Stone began his career as an inventor by creating a machine to make paper cigarette holders. Stone secured a contract with the W. Duke Sons & Co. and opened a factory in Washington, D.C. to produce cigarette holders for the company's Cameo brand of cigarettes.

Later, Stone developed the modern drinking straw. Prior to Stone's invention, people used natural rye grass straws, which imparted an undesirable grassy flavor in beverages. To combat the problem, Stone made the first drinking straw prototypes by spiraling a strip of paper around a pencil and gluing it at the ends. Next he experimented with paraffin wax-coated manila paper, so that the straw would not get soggy when used. Stone's straws were 8 ½ inches long and had a diameter just wide enough to prevent things like fruit pips from getting lodged in the tube.
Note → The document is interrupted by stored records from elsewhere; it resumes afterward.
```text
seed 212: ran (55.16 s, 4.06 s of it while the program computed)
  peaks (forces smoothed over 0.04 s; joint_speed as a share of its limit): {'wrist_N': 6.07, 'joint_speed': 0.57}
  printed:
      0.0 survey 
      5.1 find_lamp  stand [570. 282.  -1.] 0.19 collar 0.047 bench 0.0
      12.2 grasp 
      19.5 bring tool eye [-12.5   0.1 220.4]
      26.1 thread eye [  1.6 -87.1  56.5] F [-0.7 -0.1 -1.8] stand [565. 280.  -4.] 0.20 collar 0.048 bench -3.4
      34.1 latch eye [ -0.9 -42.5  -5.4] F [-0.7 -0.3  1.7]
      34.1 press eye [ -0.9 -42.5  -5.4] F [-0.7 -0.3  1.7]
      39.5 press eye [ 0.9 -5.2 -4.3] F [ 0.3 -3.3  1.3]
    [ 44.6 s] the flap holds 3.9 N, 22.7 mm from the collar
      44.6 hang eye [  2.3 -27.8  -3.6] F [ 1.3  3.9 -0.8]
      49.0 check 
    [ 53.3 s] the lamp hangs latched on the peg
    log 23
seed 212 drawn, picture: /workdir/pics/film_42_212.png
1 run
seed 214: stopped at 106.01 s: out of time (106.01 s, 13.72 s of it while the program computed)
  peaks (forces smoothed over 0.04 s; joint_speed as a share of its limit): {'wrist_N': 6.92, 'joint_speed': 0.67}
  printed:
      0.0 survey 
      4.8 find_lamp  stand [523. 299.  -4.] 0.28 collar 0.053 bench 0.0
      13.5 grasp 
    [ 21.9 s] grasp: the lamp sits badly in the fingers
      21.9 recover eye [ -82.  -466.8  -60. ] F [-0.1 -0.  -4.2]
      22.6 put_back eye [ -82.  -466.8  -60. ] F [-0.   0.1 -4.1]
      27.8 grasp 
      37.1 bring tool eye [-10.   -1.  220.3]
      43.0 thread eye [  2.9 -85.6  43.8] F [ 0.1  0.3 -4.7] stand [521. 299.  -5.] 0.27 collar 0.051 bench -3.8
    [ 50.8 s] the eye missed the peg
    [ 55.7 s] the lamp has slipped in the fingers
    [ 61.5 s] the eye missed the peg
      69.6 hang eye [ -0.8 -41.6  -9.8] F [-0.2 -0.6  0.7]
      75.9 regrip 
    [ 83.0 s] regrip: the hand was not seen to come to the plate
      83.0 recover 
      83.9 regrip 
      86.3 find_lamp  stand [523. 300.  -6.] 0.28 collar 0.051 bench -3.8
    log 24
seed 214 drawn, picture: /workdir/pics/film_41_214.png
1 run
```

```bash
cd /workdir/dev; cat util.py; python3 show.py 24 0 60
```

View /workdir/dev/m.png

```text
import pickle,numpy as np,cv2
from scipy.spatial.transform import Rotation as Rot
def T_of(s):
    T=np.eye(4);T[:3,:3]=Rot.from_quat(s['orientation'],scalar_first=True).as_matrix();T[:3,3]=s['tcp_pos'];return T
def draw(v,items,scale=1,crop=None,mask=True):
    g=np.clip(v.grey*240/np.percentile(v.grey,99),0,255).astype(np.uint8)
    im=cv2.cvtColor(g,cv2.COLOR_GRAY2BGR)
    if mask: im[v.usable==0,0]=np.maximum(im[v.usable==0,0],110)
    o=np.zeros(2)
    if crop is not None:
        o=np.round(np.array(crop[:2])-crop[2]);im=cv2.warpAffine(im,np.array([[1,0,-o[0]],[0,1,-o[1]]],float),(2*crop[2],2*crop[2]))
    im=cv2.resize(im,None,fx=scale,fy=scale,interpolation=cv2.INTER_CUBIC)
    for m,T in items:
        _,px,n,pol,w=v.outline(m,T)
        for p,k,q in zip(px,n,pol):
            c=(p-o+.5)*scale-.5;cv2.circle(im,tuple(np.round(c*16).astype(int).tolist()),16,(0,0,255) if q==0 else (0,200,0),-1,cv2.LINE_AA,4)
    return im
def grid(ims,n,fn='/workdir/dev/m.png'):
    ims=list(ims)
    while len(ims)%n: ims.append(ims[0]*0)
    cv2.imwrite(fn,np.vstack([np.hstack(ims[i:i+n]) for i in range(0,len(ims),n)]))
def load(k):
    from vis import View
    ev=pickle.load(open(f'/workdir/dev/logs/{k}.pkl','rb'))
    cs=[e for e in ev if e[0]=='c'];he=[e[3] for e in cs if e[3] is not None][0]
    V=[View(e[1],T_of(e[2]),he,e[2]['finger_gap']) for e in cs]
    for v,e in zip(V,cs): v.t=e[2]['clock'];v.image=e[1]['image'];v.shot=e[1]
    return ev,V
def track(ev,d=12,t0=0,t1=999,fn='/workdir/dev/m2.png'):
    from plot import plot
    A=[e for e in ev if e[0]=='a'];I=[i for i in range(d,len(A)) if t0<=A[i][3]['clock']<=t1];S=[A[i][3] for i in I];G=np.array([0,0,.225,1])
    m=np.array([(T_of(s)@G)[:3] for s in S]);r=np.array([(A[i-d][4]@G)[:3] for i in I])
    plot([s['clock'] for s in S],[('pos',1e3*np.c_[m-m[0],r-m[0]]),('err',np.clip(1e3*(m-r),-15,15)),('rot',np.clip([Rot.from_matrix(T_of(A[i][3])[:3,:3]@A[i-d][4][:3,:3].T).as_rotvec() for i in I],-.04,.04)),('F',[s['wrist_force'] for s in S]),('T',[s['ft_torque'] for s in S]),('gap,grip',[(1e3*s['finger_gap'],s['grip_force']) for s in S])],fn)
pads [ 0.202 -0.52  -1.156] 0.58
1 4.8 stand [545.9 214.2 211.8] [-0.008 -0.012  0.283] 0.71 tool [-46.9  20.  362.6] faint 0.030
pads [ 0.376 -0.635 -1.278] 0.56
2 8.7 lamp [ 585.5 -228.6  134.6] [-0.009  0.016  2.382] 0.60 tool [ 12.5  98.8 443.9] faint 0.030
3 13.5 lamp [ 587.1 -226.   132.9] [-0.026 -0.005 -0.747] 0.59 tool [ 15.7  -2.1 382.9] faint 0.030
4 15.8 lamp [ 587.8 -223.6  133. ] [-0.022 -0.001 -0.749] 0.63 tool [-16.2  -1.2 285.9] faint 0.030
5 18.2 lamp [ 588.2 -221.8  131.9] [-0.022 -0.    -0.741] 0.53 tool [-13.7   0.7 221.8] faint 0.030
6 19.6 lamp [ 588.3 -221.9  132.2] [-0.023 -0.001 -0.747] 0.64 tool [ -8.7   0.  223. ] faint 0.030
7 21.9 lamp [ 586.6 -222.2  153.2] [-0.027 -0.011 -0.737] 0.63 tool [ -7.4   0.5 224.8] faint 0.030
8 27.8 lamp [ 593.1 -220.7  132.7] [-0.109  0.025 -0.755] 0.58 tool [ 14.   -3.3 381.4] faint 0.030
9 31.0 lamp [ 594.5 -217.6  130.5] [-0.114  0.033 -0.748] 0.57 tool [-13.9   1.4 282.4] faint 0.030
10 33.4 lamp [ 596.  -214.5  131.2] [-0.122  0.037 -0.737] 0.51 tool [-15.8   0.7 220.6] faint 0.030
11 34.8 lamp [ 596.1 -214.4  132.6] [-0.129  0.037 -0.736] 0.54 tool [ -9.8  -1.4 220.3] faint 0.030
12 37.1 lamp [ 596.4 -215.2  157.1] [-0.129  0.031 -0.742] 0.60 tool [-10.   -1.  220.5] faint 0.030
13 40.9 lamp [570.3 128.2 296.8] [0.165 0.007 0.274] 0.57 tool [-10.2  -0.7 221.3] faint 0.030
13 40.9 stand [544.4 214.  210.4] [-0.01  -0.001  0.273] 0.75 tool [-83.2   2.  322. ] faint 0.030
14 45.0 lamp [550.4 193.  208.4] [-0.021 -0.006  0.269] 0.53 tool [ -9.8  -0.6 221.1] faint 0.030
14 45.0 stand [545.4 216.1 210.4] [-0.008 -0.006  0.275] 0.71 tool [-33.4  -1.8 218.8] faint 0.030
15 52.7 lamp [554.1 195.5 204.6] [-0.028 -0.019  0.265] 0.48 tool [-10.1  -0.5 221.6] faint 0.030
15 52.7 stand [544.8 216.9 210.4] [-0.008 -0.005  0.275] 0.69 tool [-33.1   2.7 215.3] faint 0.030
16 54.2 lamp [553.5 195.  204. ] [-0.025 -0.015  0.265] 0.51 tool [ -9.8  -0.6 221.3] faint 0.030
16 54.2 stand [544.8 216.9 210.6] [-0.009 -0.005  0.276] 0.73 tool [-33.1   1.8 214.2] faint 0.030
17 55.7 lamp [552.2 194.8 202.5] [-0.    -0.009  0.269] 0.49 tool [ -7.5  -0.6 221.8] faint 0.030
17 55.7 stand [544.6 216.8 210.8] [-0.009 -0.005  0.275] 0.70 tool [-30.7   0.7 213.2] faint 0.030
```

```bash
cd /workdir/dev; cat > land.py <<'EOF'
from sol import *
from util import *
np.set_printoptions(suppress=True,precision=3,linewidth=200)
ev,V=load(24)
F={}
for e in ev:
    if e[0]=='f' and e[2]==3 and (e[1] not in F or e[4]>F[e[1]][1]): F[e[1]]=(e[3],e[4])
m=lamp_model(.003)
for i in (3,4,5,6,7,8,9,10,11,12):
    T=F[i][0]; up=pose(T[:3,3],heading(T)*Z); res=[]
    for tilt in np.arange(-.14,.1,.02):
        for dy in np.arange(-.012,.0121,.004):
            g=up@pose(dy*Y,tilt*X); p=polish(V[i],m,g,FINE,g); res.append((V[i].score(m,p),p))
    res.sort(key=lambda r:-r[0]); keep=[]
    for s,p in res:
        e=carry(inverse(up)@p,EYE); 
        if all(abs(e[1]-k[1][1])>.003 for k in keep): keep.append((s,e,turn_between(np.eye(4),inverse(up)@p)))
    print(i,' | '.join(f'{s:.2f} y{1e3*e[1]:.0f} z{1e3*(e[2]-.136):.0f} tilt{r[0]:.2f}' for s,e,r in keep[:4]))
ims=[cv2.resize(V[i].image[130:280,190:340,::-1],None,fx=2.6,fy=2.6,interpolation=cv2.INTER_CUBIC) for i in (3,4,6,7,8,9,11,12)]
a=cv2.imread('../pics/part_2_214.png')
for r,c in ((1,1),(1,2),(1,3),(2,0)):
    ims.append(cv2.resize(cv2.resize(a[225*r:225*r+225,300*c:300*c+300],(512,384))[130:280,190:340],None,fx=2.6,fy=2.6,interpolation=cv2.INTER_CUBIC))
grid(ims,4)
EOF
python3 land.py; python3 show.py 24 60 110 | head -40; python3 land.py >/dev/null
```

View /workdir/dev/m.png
Stone received the patent of the "artificial straw" on January 3, 1888. It was made out of paper.
By 1890, Stone's factory was producing more drinking straws than cigarette holders.

Stone invented a number of other items during his career, including a kind of fountain pen and an umbrella.

== Personal life ==
Stone was married to Jane "Jennie" Platt.

== Later life and death==
Stone used the newfound wealth from his straw business for a variety of philanthropic causes. He furnished lodging for his female employees, including a large library, music room, meeting room, and dancing floor. In addition, he and several others built two blocks of tenement houses for African American residents of Washington, D.C.

Stone died at his home on Columbia Road in Washington, D.C., on May 17, 1899, after a long illness. He was buried in Green Mount Cemetery.